Argentine : Huit jeunes joueurs en procès pour meurtre

Argentine : Huit jeunes joueurs en procès pour meurtre©Panoramic, Media365

Paul Rouget, Media365 : publié le mardi 03 janvier 2023 à 11h34

Trois ans après avoir roué mortellement de coups un adolescent à la sortie d'une boîte de nuit en Argentine, huit jeunes rugbymen sont jugés depuis lundi pour meurtre.



Le drame avait choqué l'Argentine. Au matin du 18 janvier 2020, une bagarre avait éclaté entre deux groupes de jeunes dans une boîte de nuit de Villa Gesell, une ville située à près de 400 kilomètres au sud-est de Buenos Aires. A l'extérieur de l'établissement, Fernando Baez (18 ans) avait été mortellement roué de coups au sol par des joueurs de rugby du club de Zarate selon l'accusation. Et ces huit accusés, aujourd'hui âgés de 21 à 23 ans, sont jugés depuis lundi devant un tribunal de Dolores, une ville située entre Villa Gesell et la capitale argentine.

"Ils lui ont fracassé la tête"

"Je ne comprends pas, et je n'accepterai jamais, comment des garçons de l'âge de Fernando ont pu lui faire ça. Ils l'ont attaqué par derrière, ils l'ont jeté par terre, ils lui ont fracassé la tête..., a déclaré Graciela Sosa, la mère du défunt, aux juges du tribunal correctionnel. Mon fils a besoin de justice pour qu'il puisse reposer en paix et que nous puissions avoir un peu de paix dans nos âmes." "Ils ont pris la décision de tuer, et ils ont tué", a poursuivi Fernando Burlando, l'avocat de la famille.
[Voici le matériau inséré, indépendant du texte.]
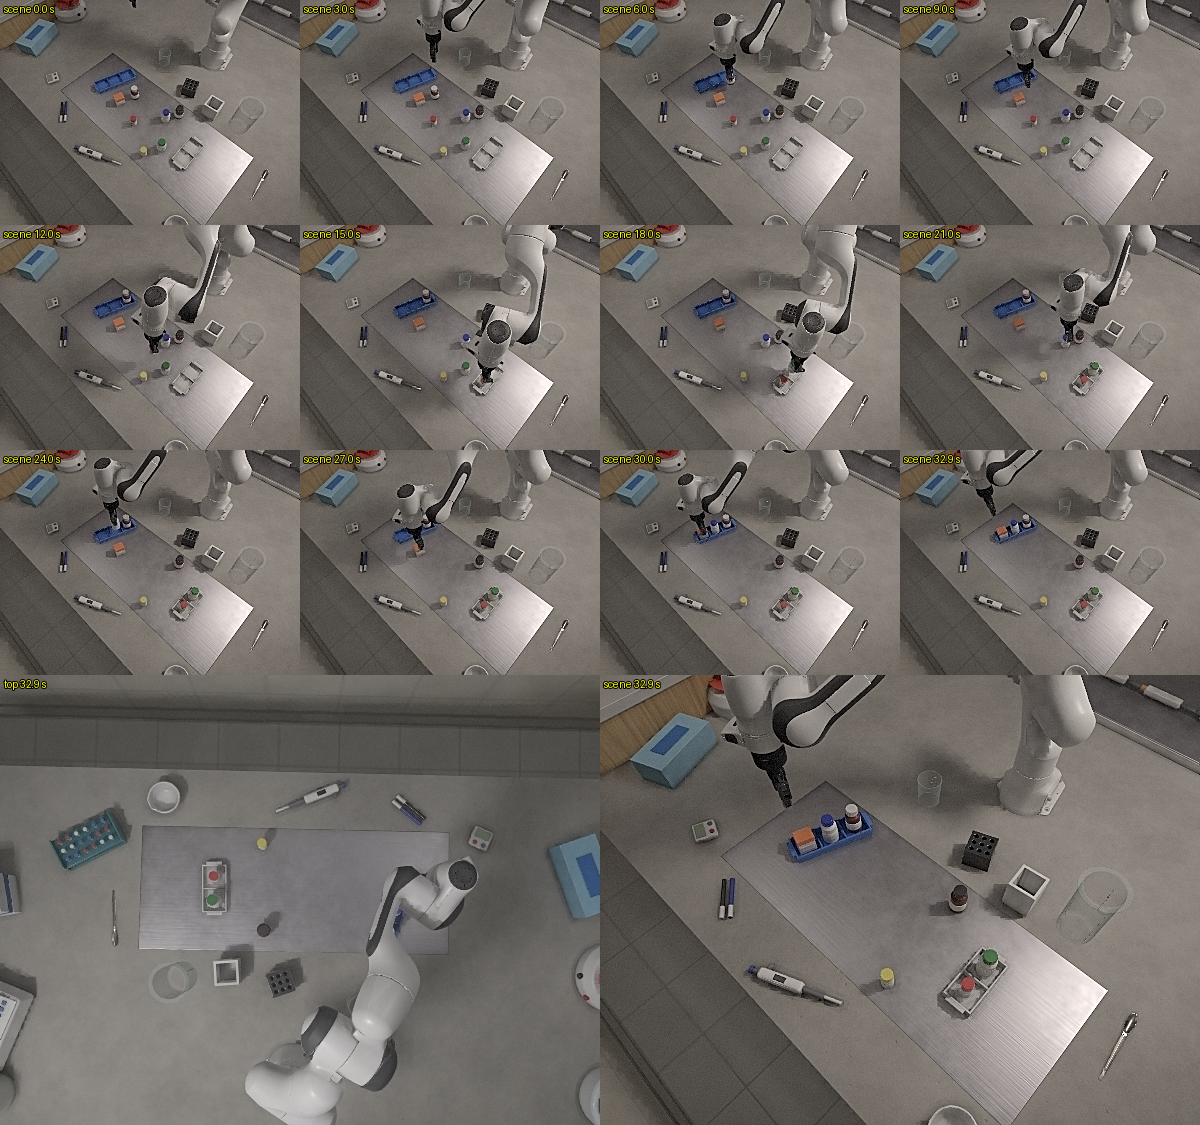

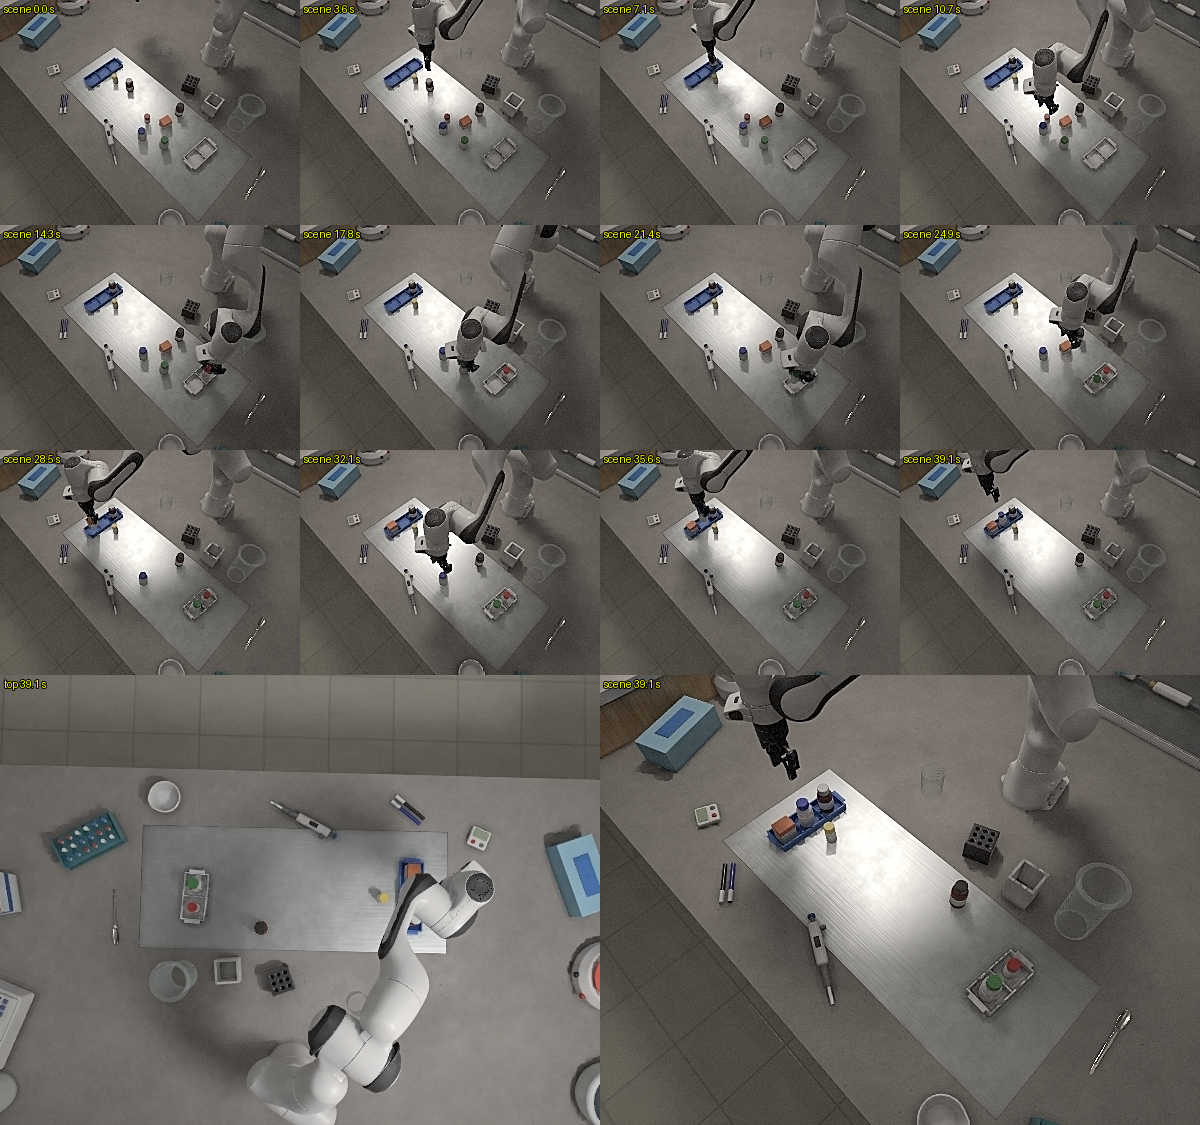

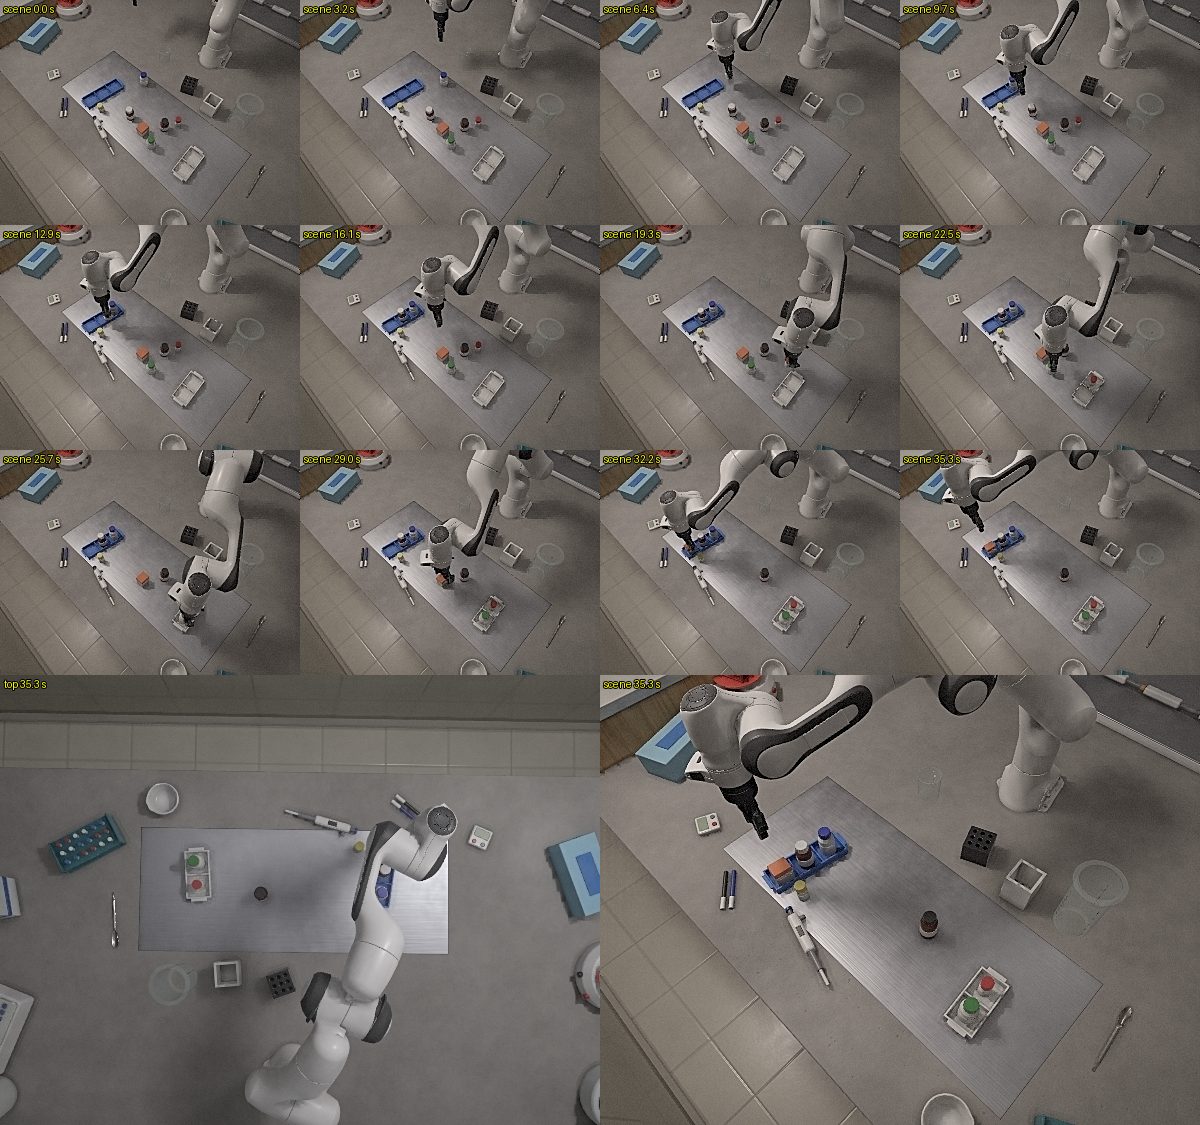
L'autopsie avait révélé que Fernando Baez, dont les amis ont également été molestés, est décédé d'un arrêt cardiaque causé par "de multiples blessures à la tête qui ont entraîné une hémorragie intracrânienne massive".


La scène avait été filmée par des caméras de surveillance et par des téléphones portables. Des vidéos sur lesquelles on pouvait voir les accusés frapper le jeune homme à terre, avant d'essayer d'enlever le sang de leurs mains à l'arrivée de la police. Les rugbymen se sont ensuite échangés des messages WhatsApp, qui ont été dévoilés par la presse, et dans lesquels ils se mettaient d'accord sur leurs alibis. Et si certains d'entre eux avaient proféré des insultes à caractère racial en frappant la victime, cette circonstance aggravante n'a pas été retenue.